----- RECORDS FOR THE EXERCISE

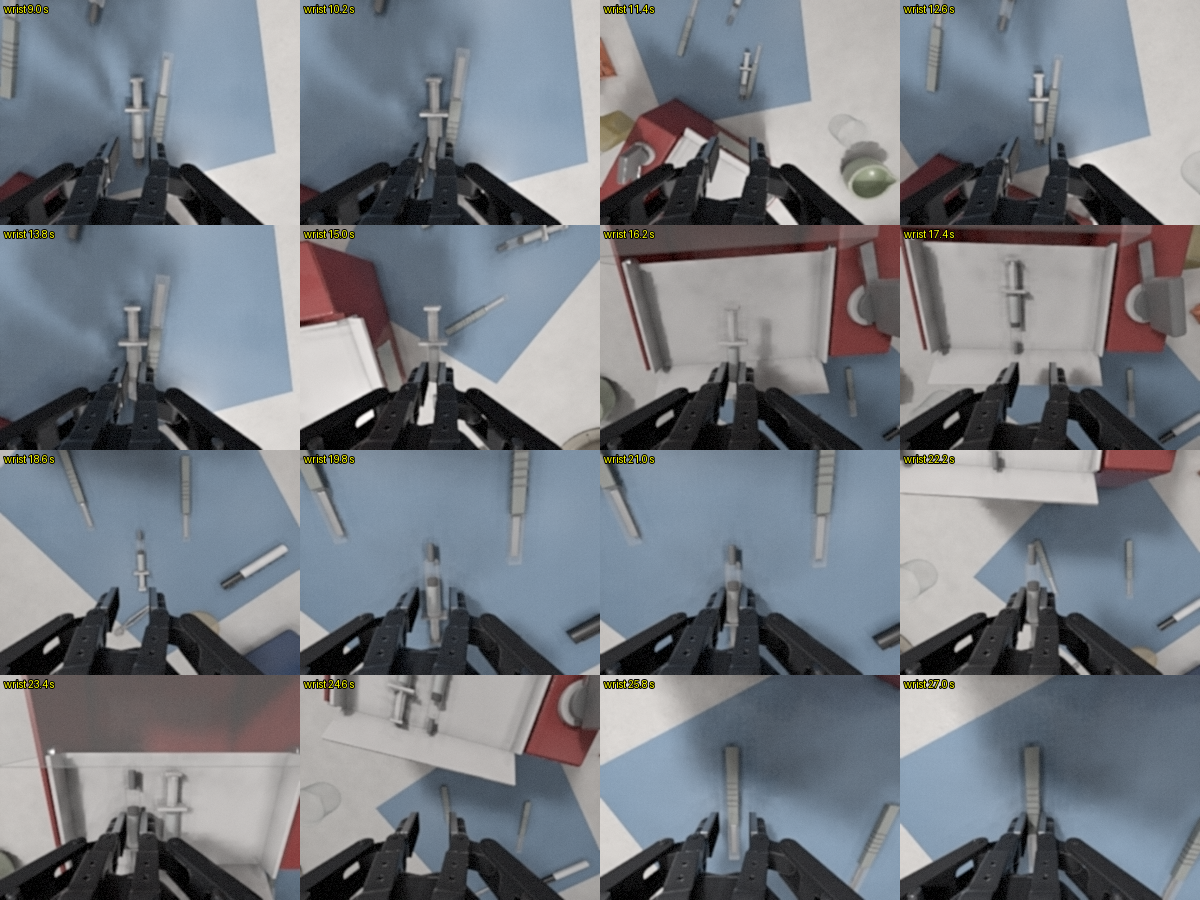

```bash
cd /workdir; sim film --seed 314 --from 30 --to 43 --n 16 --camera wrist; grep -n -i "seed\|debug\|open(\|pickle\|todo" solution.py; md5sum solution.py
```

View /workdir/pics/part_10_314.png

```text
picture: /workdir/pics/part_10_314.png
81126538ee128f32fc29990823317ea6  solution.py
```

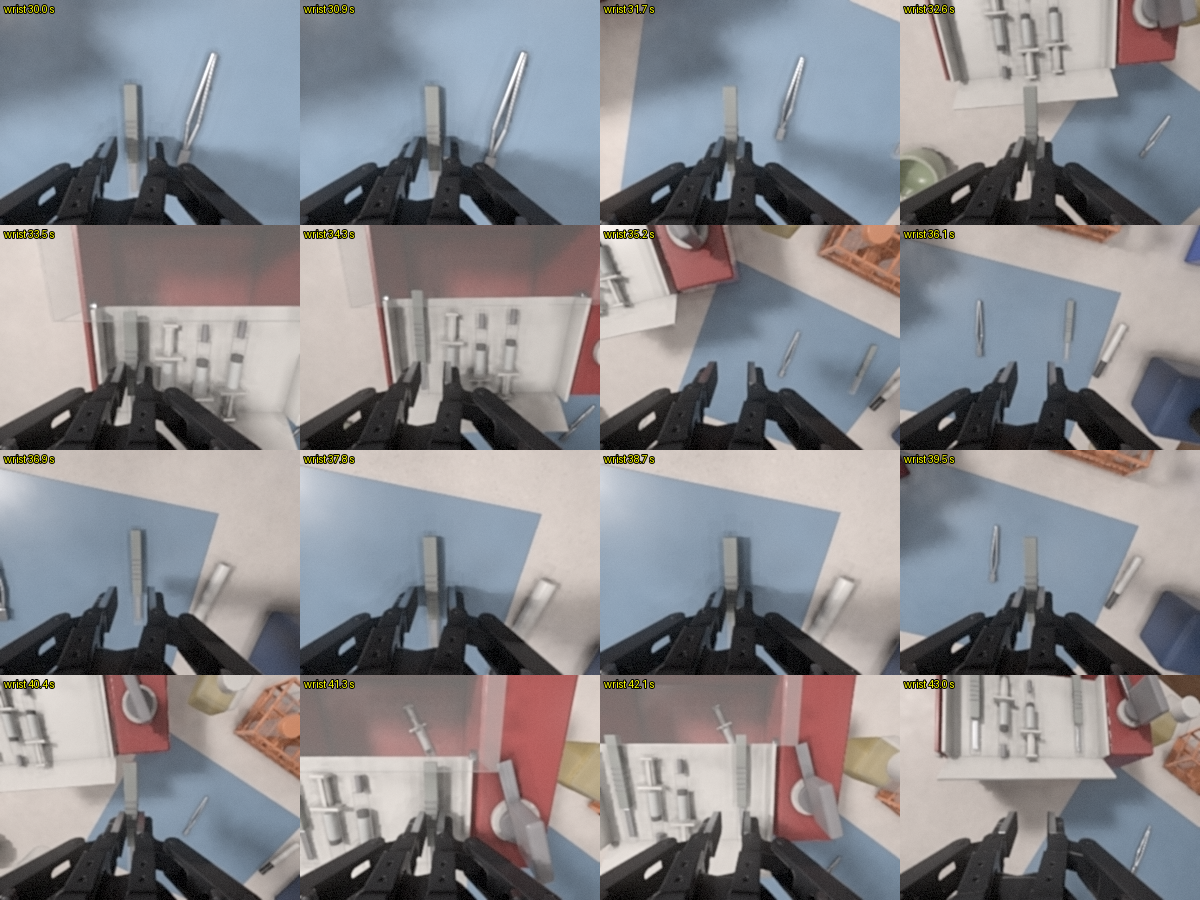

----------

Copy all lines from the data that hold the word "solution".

cd /workdir; sim film --seed 314 --from 30 --to 43 --n 16 --camera wrist; grep -n -i "seed\|debug\|open(\|pickle\|todo" solution.py; md5sum solution.py
81126538ee128f32fc29990823317ea6  solution.py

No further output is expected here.